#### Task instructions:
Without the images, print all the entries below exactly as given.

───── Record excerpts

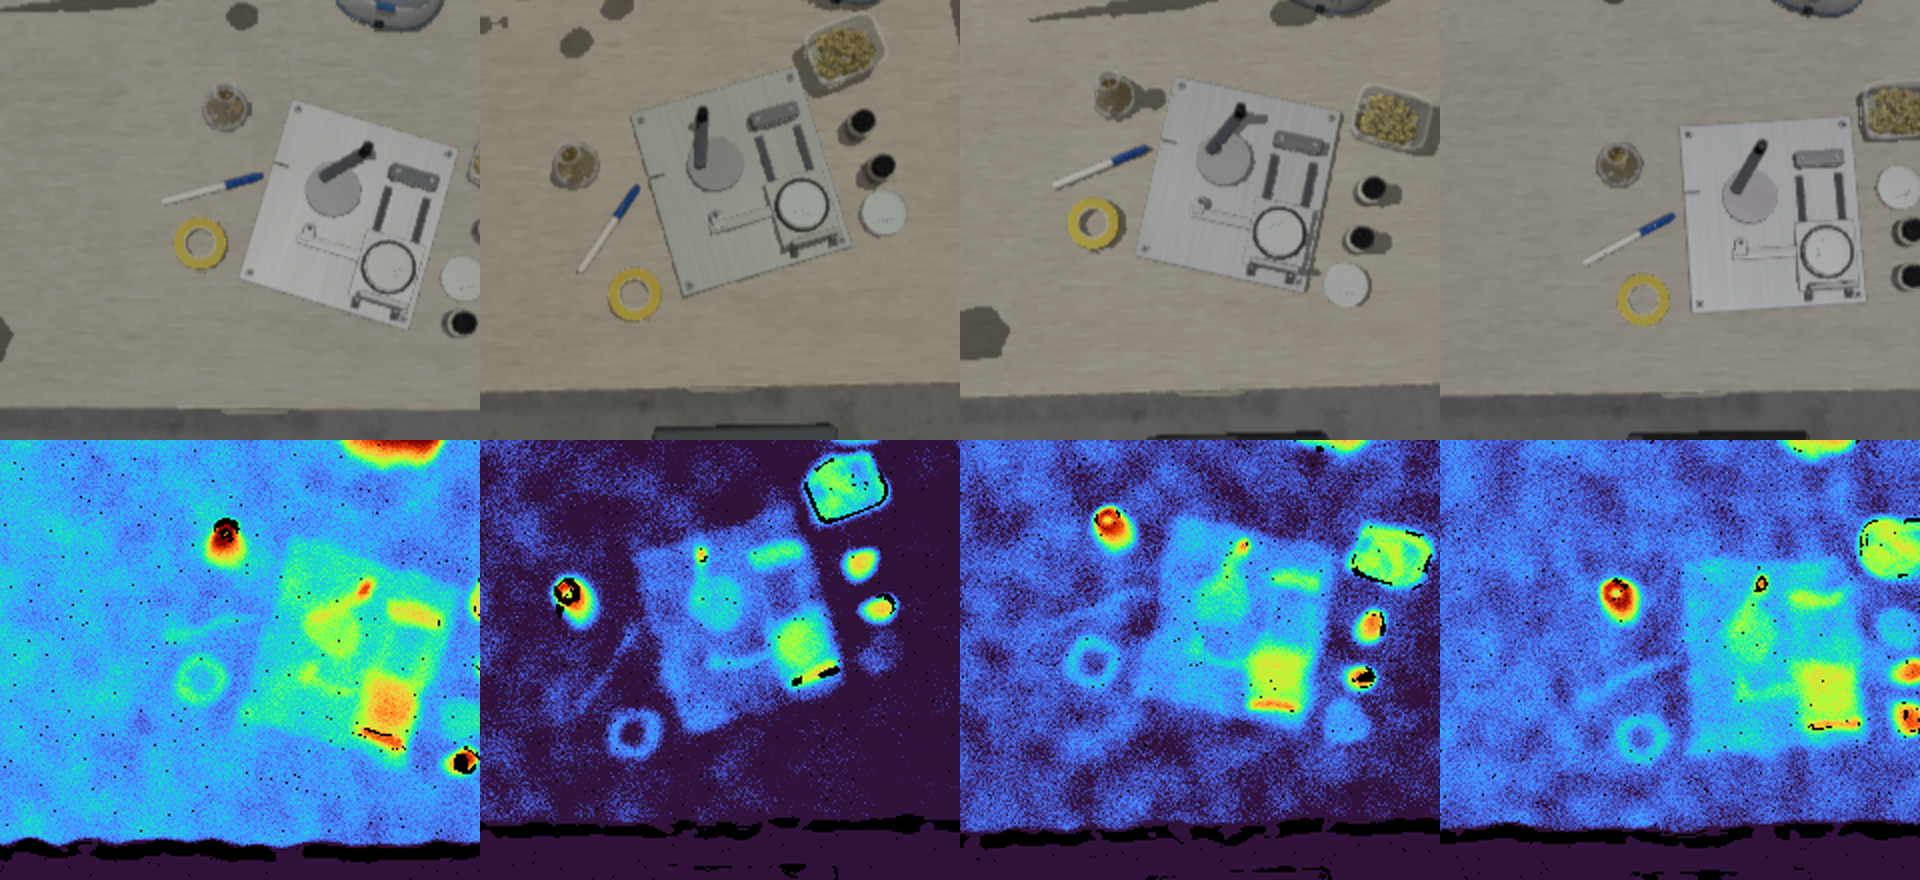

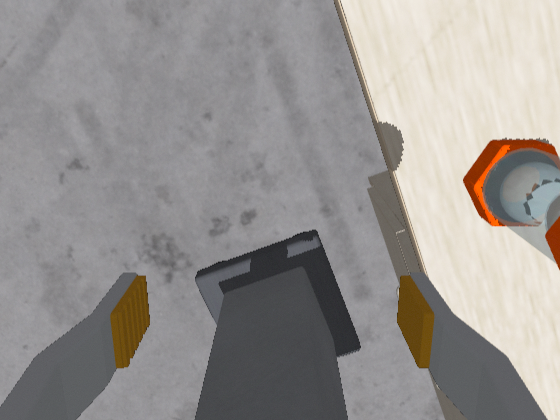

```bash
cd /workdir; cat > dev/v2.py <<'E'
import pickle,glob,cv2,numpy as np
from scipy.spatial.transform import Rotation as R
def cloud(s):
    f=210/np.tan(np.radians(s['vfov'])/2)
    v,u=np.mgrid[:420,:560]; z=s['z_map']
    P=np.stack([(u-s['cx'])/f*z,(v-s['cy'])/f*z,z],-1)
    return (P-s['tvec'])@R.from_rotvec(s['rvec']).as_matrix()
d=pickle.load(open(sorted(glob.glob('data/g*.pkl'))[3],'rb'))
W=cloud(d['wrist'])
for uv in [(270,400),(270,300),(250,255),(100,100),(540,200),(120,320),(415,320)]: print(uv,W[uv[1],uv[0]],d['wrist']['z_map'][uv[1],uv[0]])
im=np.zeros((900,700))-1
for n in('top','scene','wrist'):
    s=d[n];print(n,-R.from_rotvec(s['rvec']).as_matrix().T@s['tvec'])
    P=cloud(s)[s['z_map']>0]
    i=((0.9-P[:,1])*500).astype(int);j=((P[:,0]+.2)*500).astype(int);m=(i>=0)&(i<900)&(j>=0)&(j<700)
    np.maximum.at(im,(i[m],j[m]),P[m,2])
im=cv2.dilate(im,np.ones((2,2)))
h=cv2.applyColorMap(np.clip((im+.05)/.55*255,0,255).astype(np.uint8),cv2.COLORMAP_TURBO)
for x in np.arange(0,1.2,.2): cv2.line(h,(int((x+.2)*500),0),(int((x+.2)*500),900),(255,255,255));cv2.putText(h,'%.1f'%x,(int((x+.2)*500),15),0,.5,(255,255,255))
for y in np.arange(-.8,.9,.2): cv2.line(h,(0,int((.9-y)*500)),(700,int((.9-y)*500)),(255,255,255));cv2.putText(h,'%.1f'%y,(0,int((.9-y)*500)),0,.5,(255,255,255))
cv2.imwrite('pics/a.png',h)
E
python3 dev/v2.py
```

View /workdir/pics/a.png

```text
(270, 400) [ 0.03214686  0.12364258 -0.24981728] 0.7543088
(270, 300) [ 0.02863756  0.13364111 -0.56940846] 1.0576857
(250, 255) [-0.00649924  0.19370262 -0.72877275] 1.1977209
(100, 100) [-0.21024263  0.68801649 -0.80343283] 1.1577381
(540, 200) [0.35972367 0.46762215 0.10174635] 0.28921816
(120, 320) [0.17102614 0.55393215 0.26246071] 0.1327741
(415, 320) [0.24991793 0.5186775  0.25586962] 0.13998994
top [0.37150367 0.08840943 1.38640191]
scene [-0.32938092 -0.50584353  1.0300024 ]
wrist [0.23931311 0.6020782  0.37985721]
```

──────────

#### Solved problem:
```bash
cd /workdir; cat > dev/v2.py <<'E'
import pickle,glob,cv2,numpy as np
from scipy.spatial.transform import Rotation as R
def cloud(s):
    f=210/np.tan(np.radians(s['vfov'])/2)
    v,u=np.mgrid[:420,:560]; z=s['z_map']
    P=np.stack([(u-s['cx'])/f*z,(v-s['cy'])/f*z,z],-1)
    return (P-s['tvec'])@R.from_rotvec(s['rvec']).as_matrix()
d=pickle.load(open(sorted(glob.glob('data/g*.pkl'))[3],'rb'))
W=cloud(d['wrist'])
for uv in [(270,400),(270,300),(250,255),(100,100),(540,200),(120,320),(415,320)]: print(uv,W[uv[1],uv[0]],d['wrist']['z_map'][uv[1],uv[0]])
im=np.zeros((900,700))-1
for n in('top','scene','wrist'):
    s=d[n];print(n,-R.from_rotvec(s['rvec']).as_matrix().T@s['tvec'])
    P=cloud(s)[s['z_map']>0]
    i=((0.9-P[:,1])*500).astype(int);j=((P[:,0]+.2)*500).astype(int);m=(i>=0)&(i<900)&(j>=0)&(j<700)
    np.maximum.at(im,(i[m],j[m]),P[m,2])
im=cv2.dilate(im,np.ones((2,2)))
h=cv2.applyColorMap(np.clip((im+.05)/.55*255,0,255).astype(np.uint8),cv2.COLORMAP_TURBO)
for x in np.arange(0,1.2,.2): cv2.line(h,(int((x+.2)*500),0),(int((x+.2)*500),900),(255,255,255));cv2.putText(h,'%.1f'%x,(int((x+.2)*500),15),0,.5,(255,255,255))
for y in np.arange(-.8,.9,.2): cv2.line(h,(0,int((.9-y)*500)),(700,int((.9-y)*500)),(255,255,255));cv2.putText(h,'%.1f'%y,(0,int((.9-y)*500)),0,.5,(255,255,255))
cv2.imwrite('pics/a.png',h)
E
python3 dev/v2.py
```

View /workdir/pics/a.png

```text
(270, 400) [ 0.03214686  0.12364258 -0.24981728] 0.7543088
(270, 300) [ 0.02863756  0.13364111 -0.56940846] 1.0576857
(250, 255) [-0.00649924  0.19370262 -0.72877275] 1.1977209
(100, 100) [-0.21024263  0.68801649 -0.80343283] 1.1577381
(540, 200) [0.35972367 0.46762215 0.10174635] 0.28921816
(120, 320) [0.17102614 0.55393215 0.26246071] 0.1327741
(415, 320) [0.24991793 0.5186775  0.25586962] 0.13998994
top [0.37150367 0.08840943 1.38640191]
scene [-0.32938092 -0.50584353  1.0300024 ]
wrist [0.23931311 0.6020782  0.37985721]
```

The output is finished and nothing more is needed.